Dans Kamelemba, les paroles sont en bambara, la langue dominante au Mali, surtout au Wassoulou, région historique dans le sud. Au Mali, le succès d’Oumou Sangaré repose en partie sur le sens de ses textes. « Arrête de me mentir, playboy/ Ils (les play-boys) te mentent/ Ils te font tourner, espérer/ Ils te trompent… », chante-t-elle.
Déception amoureuse
Les relations amoureuses, faites de mensonge, de tromperie, finissent souvent dans la déception. A l’image de celle qu’a connue Anna, qui en est sortie brisée. Kamelemba réveille en elle des souvenirs douloureux. Il y a un an, à Banconi, quartier populaire de Bamako, elle est tombée amoureuse d’un pharmacien, travaillant dans la même pharmacie où elle était rayonniste. « Il était très charmant comme homme, grand, de teint noir, le regard charmeur : c’était mon Apollon », raconte-t-elle, la voix chargée de tristesse.
Pourtant, le bruit courait que « c’est un coureur de jupon », mais il l’avait rassurée que « c’était avant ». Elle a découvert par la suite qu’il avait une relation. « Il me disait que je serais la mère de ses enfants, mais c’était juste pour s’amuser, dit-elle. Je voulais qu’il m’épouse, puis un jour j’ai appris qu’il allait se marier. Mais il a démenti en m’expliquant que sa famille veut lui donner une cousine qu’il n’aime pas. J’étais déprimée, je voulais arrêter. Mais un soir, derrière la pharmacie il m’a volé un baiser. On s’est remis ensemble. » Deux semaines plus tard, elle a vu sur Facebook les photos de mariage de celui qu’elle aimait.
« Il m’a trahie, c’est de cela qu’Oumou Sangaré parle et les filles gagneront beaucoup à l’écouter », conseille aujourd’hui celle qui a décidé de ne plus parler, ni sortir avec un homme. Plus question de « trainer avec un homme », comme l’a chanté Oumou Sangaré en 2003, dans Yala, un véritable tube de discothèque dans lequel elle met en garde les jeunes filles contre le fait « de trainer avec les hommes dans la rue », au risque d’être des « voleuses », « des filles de mœurs légères ».
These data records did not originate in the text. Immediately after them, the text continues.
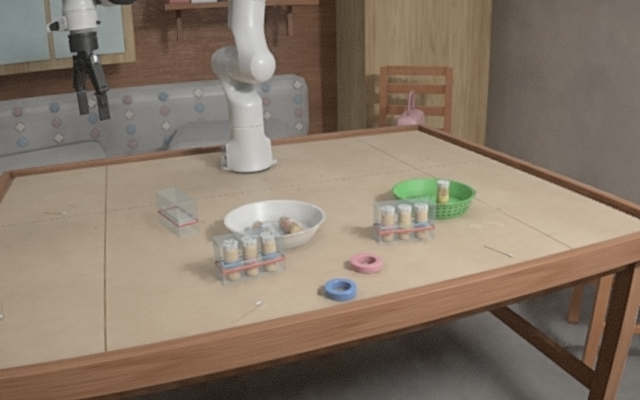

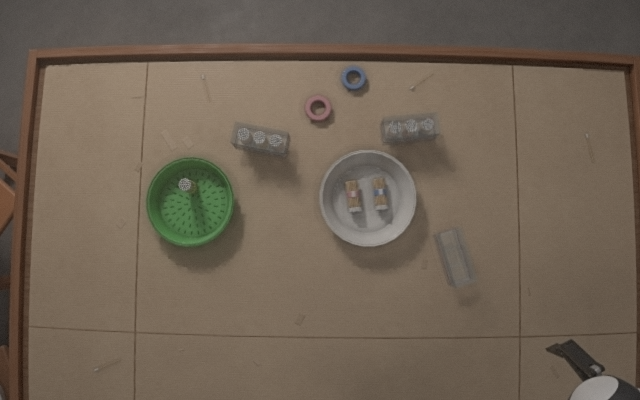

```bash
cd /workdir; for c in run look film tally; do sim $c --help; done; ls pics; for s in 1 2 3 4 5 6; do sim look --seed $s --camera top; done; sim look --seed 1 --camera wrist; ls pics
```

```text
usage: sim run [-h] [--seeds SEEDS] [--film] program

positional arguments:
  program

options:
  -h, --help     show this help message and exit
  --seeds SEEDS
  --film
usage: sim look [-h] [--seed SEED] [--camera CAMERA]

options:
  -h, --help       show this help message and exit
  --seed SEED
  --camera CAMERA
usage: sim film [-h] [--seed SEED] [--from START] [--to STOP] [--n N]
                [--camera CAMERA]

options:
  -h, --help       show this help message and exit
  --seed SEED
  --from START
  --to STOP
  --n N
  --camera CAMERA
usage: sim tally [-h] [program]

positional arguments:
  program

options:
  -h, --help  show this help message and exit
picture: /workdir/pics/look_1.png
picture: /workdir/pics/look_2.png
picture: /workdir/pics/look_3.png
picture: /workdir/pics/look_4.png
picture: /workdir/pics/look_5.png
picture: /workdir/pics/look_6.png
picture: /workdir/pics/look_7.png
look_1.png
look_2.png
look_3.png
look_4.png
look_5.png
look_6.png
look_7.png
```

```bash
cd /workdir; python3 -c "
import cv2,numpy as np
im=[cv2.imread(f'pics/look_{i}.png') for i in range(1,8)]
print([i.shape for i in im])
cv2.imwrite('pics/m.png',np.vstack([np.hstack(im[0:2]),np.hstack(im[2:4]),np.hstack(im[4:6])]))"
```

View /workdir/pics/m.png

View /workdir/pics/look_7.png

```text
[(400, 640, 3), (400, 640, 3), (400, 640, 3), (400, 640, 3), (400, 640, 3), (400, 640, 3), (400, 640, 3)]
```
La chanson Kamelemba prend fin sur une note jugée « critique » dans laquelle beaucoup, notamment au Mali, vont se retrouver : « Avant de traiter la fille d’autrui de prostituée, occupe-toi de savoir ce que deviendra la tienne / Il ne faut pas traiter d’alcoolique l’enfant d’autrui, tu ne sais pas ce que deviendra le tien ».
Pour B. Camara, malien vivant à Paris et admirateur de l’artiste, elle dit vrai car « dans notre société malienne, les gens ont pris le pli d’épiloguer sans fin sur les travers des autres, tout en étant incapables de regarder leurs propres défauts. Au lieu de balayer devant sa maison, on préfère balayer devant celle des autre ».
Autrement dit, l’homme, « c’est un être faible et tendre pour lui-même et dur et féroce pour les autres. », pour reprendre Wangrin dans le roman L’Etrange destin de Wangrin du grand écrivain malien Amadou Hampaté Bâ.